After the Italian turmoil of the early 16th century, Venice enters a long and gradual period of decline. This is in no way diminishes the artistic brilliance of the city. The Venetian school of the 16th century includes Giorgione, Titian, Veronese and Tintoretto; two centuries later Venice is home to Tiepolo, Canaletto and Guardi. But politically the great days are over.

This is evident in the fact that the republic, once so pugnacious, maintains a cautious neutrality from the mid-16th century onwards. Venice now fights only to defend its Mediterranean possessions from the Turks. In the long run even this proves a hopeless battle.
 









At first the omens seem good on the Mediterranean front. The Turkish invasion of Cyprus in 1570 prompts a vigorous Christian response. A joint Spanish and Venetian fleet defeats the Turks decisively at Lepanto in 1571. But it proves a hollow victory. Only two years later, in 1573, Venice cedes the island to Turkey. A century later, in 1669, the Turks finally evict the Venetians from another great prize, Crete.

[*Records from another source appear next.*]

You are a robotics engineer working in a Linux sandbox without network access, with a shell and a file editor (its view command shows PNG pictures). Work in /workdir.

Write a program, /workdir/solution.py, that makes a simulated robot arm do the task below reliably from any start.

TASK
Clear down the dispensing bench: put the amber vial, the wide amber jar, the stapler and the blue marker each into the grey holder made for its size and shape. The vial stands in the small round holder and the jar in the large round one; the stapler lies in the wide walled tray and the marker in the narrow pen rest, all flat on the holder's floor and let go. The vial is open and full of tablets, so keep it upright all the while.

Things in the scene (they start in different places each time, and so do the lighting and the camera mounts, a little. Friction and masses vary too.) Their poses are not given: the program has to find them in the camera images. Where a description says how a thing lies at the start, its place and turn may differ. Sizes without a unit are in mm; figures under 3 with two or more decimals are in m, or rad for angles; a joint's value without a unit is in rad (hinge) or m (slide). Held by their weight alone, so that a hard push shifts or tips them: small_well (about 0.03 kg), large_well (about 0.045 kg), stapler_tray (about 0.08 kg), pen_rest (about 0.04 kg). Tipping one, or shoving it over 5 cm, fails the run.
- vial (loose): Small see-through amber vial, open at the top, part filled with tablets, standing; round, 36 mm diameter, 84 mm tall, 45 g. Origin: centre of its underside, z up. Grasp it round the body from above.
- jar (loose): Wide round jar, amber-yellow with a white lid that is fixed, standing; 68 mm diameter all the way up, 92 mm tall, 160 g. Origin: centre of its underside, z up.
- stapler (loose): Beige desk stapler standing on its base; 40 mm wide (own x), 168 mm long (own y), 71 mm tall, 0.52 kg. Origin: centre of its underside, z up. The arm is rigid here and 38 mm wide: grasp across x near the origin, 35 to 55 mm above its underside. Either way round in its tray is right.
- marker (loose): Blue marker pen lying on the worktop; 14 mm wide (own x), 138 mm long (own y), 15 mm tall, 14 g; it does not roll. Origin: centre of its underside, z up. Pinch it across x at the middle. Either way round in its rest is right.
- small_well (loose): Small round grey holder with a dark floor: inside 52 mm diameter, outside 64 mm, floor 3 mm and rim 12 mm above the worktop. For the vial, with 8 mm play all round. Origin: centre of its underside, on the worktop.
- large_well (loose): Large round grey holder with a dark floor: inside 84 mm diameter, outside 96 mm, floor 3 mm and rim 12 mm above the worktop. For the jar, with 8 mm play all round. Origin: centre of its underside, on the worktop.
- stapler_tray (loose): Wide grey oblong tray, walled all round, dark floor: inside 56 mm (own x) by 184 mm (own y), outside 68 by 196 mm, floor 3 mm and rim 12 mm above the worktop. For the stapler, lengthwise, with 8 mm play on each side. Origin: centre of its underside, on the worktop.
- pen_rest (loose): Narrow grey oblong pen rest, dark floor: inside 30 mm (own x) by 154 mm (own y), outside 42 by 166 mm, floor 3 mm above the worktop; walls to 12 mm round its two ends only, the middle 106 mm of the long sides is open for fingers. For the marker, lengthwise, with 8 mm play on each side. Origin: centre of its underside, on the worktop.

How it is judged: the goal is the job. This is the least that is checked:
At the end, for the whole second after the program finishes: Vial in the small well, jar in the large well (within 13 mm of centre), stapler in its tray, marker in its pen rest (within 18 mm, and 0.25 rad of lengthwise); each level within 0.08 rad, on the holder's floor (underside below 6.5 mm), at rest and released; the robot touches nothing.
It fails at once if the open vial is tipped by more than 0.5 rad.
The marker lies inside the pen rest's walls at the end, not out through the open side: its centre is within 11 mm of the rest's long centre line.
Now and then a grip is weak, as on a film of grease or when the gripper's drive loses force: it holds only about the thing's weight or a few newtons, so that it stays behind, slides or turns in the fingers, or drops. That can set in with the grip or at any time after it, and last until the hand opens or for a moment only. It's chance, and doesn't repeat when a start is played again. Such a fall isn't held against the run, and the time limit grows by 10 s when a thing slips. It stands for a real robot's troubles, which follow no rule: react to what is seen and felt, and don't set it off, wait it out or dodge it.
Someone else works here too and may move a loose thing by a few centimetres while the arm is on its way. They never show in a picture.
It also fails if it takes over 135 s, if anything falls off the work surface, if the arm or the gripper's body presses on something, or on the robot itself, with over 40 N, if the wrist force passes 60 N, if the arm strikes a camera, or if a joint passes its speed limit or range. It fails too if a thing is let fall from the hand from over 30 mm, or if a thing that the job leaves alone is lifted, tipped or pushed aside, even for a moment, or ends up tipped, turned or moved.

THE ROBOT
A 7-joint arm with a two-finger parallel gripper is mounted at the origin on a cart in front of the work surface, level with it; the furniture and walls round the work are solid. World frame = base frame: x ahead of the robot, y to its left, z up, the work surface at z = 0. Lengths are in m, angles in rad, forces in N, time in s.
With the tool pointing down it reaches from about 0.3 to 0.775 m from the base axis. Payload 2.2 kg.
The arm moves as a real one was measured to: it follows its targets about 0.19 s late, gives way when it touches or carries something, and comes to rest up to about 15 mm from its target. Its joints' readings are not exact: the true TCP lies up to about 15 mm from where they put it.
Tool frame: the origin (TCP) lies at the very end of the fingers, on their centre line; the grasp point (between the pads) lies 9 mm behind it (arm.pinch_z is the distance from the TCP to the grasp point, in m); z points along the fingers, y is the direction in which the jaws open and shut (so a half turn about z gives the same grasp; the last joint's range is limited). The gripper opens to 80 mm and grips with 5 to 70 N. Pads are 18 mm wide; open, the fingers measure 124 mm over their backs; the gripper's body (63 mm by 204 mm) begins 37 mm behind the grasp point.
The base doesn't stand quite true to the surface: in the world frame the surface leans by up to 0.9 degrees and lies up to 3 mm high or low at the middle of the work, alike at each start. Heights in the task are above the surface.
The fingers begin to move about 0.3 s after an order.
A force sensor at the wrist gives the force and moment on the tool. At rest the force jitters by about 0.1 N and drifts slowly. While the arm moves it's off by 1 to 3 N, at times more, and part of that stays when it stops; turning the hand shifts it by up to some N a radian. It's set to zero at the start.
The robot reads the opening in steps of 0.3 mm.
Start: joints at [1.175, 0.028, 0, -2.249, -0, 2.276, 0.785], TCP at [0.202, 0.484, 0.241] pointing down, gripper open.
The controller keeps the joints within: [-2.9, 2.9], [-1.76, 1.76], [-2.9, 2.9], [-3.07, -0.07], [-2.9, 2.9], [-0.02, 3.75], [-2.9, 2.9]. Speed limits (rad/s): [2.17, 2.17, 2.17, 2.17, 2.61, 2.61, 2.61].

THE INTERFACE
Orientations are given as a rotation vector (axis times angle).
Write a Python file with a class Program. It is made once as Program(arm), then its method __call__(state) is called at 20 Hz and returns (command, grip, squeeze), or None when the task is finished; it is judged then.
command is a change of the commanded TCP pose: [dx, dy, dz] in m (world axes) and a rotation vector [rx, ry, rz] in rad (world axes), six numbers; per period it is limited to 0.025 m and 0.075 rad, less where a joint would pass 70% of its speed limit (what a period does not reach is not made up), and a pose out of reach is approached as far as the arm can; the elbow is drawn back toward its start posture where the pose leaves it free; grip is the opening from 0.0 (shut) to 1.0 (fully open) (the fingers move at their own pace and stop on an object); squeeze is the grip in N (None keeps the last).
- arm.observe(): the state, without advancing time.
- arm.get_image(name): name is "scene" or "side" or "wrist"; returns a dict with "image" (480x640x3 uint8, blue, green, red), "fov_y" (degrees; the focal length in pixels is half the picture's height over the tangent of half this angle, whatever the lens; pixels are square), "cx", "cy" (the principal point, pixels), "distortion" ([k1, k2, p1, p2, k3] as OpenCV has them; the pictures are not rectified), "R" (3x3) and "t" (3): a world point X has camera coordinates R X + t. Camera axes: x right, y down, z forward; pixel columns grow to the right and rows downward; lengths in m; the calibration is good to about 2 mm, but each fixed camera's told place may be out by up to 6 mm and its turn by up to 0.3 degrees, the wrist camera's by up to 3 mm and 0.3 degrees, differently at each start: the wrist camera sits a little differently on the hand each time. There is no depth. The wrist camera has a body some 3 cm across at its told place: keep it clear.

Of the island staging posts to the east, so carefully accumulated by Venice, only the Ionian group (including Corfu, Cephalonia and Zante) escapes Turkish encroachment.
 








Losing its political will, Venice finds the new role which it has enjoyed ever since - as a place of pleasure and delight, Europe's most sparkling tourist attraction. The city has the world's first public opera house, which opens in 1637. It has the pageantry seen in Canaletto, the titillating tradition of masked women who feature in paintings by Longhi, the social comedy of the plays of Goldoni.

This city of canals is an irresistible part of the fashionable Grand Tour. And it remains, under its doddery oligarchy of doge and senate, an independent republic - until the brusque intrusion of Napoleon in 1797.
 







Austrian and Italian Venice: 1797-1866

Napoleon, campaigning against Austria in Italy in 1797, deposes the last doge. By the treaty of Campo Formio, later in the same year, Venice and the Veneto are handed over to Austria.

Venice remains under Austrian rule until 1866, when Austria is defeated in the Seven Weeks' War. Venice and the Veneto (often collectively known as Venetia) are ceded to the newly independent kingdom of Italy. The ancient city becomes, as it remains today, the capital of the province of Venezia.